Monocytes play an important role in the regulation of alloimmune responses after heart transplantation (HTx). Recent studies have highlighted the importance of immunometabolism in the differentiation and function of myeloid cells. While the importance of glucose metabolism in monocyte differentiation and function has been reported, a role for fatty acid β-oxidation (FAO) has not been explored. Heterotopic HTx was performed using hearts from BALB/c donor mice implanted into C57BL/6 recipient mice and treated with etomoxir (eto), an irreversible inhibitor of carnitine palmitoyltransferase 1 (Cpt1), a rate-limiting step of FAO, or vehicle control.
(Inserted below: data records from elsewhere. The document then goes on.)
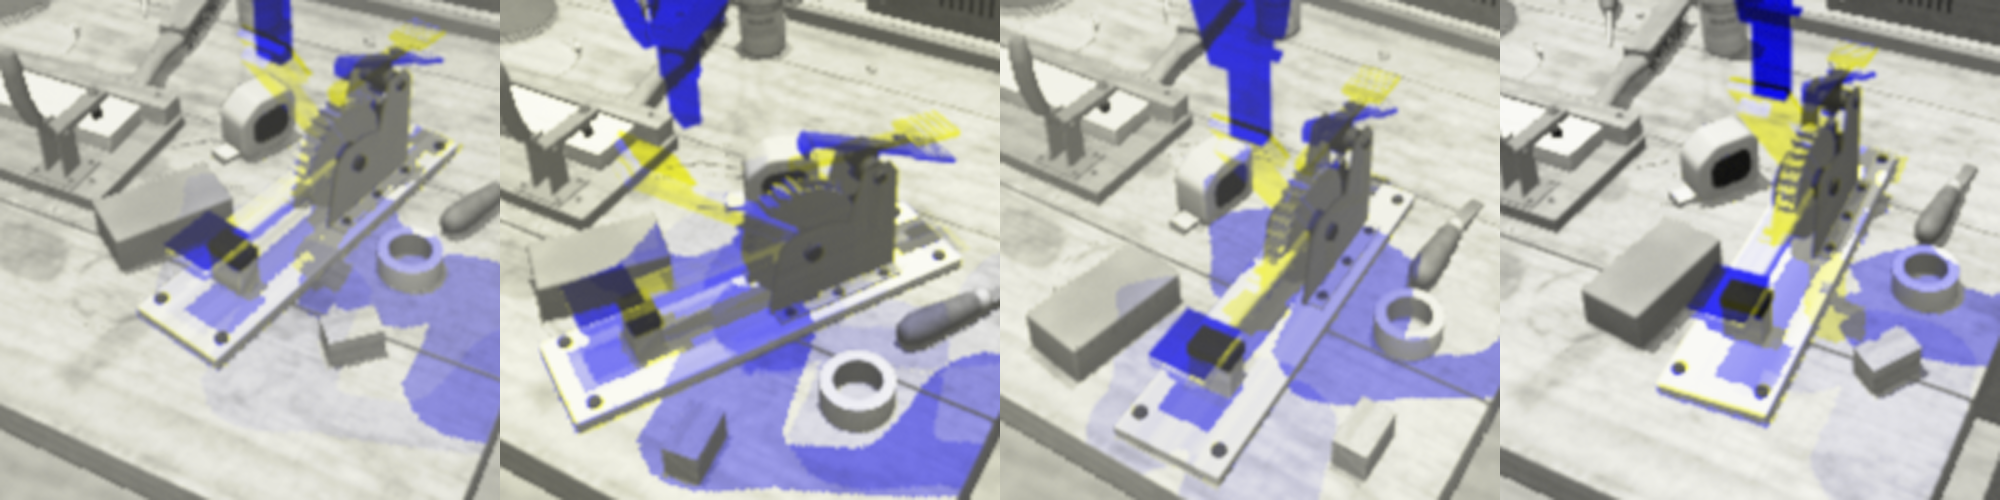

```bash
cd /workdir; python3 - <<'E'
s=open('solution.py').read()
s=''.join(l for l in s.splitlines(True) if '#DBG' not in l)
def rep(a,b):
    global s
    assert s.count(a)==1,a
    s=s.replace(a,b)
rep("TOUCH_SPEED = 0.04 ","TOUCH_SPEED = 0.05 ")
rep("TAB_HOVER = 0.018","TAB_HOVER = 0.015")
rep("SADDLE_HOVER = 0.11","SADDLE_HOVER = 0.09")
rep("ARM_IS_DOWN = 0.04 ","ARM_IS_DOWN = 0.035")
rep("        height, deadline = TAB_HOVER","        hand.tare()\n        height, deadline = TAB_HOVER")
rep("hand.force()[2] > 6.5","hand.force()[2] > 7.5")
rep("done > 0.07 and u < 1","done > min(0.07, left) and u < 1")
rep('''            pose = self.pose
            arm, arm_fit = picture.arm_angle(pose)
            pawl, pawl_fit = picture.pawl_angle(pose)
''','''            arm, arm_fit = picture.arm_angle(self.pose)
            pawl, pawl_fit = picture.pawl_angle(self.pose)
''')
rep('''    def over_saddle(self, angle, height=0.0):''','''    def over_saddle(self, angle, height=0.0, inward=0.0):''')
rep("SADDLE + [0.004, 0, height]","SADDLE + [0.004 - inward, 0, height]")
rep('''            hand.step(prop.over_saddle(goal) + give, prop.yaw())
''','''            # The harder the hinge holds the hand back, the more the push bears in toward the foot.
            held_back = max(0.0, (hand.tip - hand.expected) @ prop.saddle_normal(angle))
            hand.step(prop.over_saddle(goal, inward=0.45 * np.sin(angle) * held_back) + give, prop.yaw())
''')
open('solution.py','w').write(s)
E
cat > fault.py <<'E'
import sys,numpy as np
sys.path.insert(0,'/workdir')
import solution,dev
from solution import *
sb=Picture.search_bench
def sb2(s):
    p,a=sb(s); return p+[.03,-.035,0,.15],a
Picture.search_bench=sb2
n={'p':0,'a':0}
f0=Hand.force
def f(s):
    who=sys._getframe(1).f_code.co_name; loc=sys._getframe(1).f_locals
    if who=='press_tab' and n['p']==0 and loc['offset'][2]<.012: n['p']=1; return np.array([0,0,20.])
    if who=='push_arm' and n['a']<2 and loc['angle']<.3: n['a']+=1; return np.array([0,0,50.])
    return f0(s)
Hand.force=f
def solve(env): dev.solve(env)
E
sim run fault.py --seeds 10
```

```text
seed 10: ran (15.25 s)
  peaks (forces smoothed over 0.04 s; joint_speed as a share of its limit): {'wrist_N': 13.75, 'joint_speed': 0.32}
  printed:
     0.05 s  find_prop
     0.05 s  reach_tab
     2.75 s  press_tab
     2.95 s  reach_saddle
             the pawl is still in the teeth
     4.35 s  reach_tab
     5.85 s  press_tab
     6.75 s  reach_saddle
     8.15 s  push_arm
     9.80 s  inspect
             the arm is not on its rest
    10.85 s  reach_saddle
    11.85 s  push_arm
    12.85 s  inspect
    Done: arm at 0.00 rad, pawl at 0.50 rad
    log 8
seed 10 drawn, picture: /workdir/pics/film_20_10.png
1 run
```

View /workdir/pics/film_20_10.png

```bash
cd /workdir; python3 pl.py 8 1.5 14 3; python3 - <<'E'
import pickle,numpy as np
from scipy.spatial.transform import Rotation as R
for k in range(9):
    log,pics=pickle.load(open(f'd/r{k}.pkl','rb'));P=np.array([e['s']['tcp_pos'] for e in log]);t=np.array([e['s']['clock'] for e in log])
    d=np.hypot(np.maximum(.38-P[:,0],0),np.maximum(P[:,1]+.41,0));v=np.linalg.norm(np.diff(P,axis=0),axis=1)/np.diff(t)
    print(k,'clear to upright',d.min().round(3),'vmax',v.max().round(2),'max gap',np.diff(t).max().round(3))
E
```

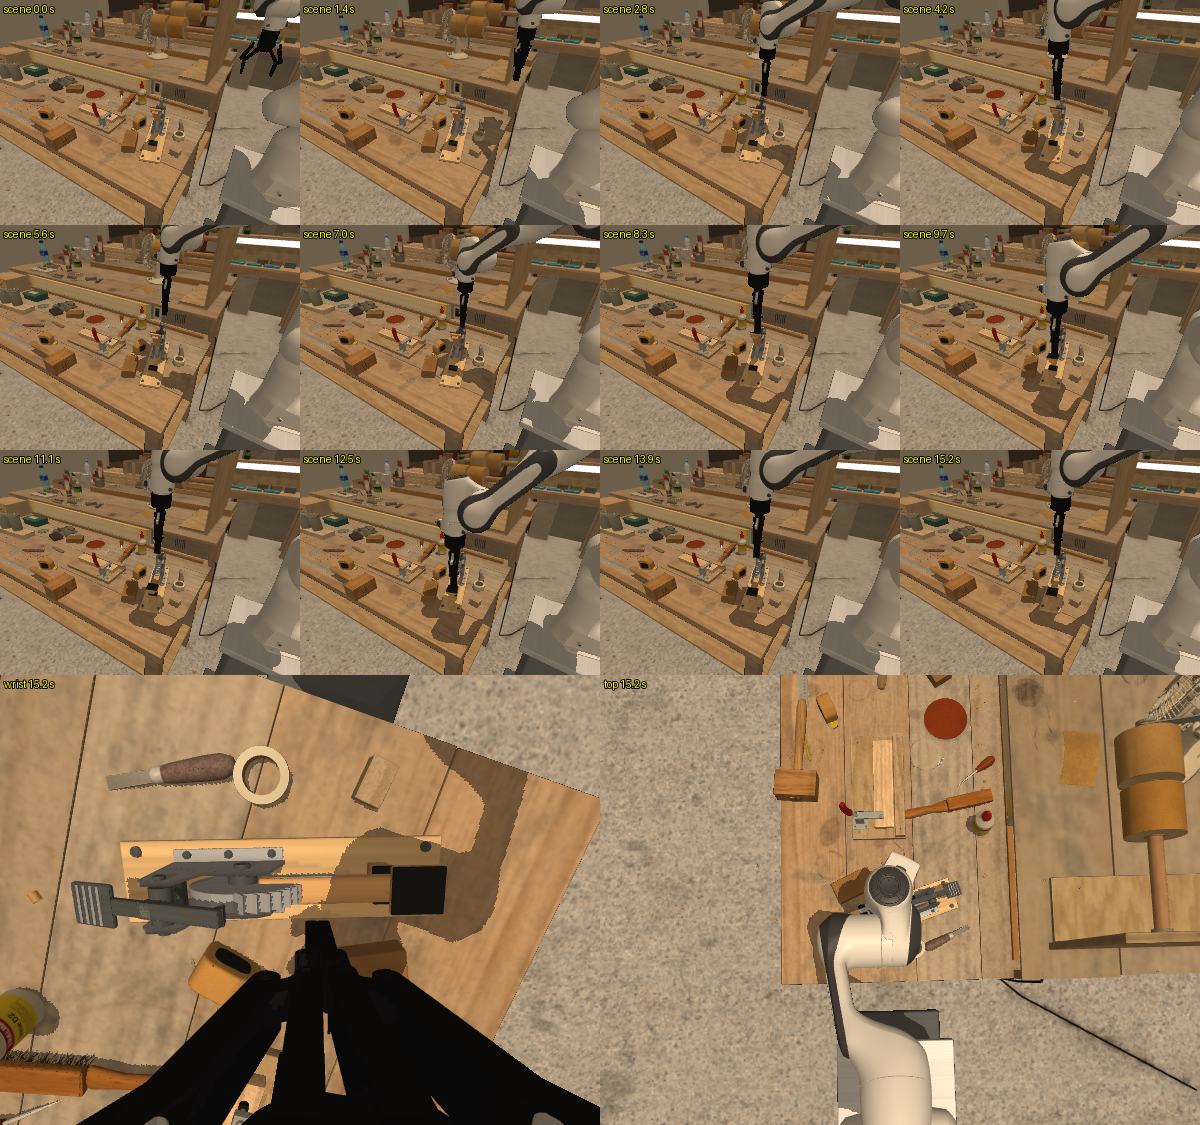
FAO inhibition prolonged HTx survival, reduced early T cell infiltration/activation, and reduced DC and macrophage infiltration to heart allografts of eto-treated recipients. ELISPOT demonstrated that splenocytes from eto-treated HTx recipients were less reactive to activated donor antigen-presenting cells. FAO inhibition reduced monocyte-to-DC and monocyte-to-macrophage differentiation in vitro and in vivo. FAO inhibition did not alter the survival of heart allografts when transplanted into Ccr2-deficient recipients, suggesting that the effects of FAO inhibition were dependent on monocyte mobilization. Finally, we confirmed the importance of FAO on monocyte differentiation in vivo using conditional deletion of Cpt1a. Our findings demonstrate that targeting FAO attenuates alloimmunity after HTx, in part through impairing monocyte differentiation.

Highlights

  • Heart transplantation (HTx) is the preferred treatment for numerous patients with end-stage heart failure; it provides a median survival of approximately 12 years and a significant improvement in quality of life [1, 2]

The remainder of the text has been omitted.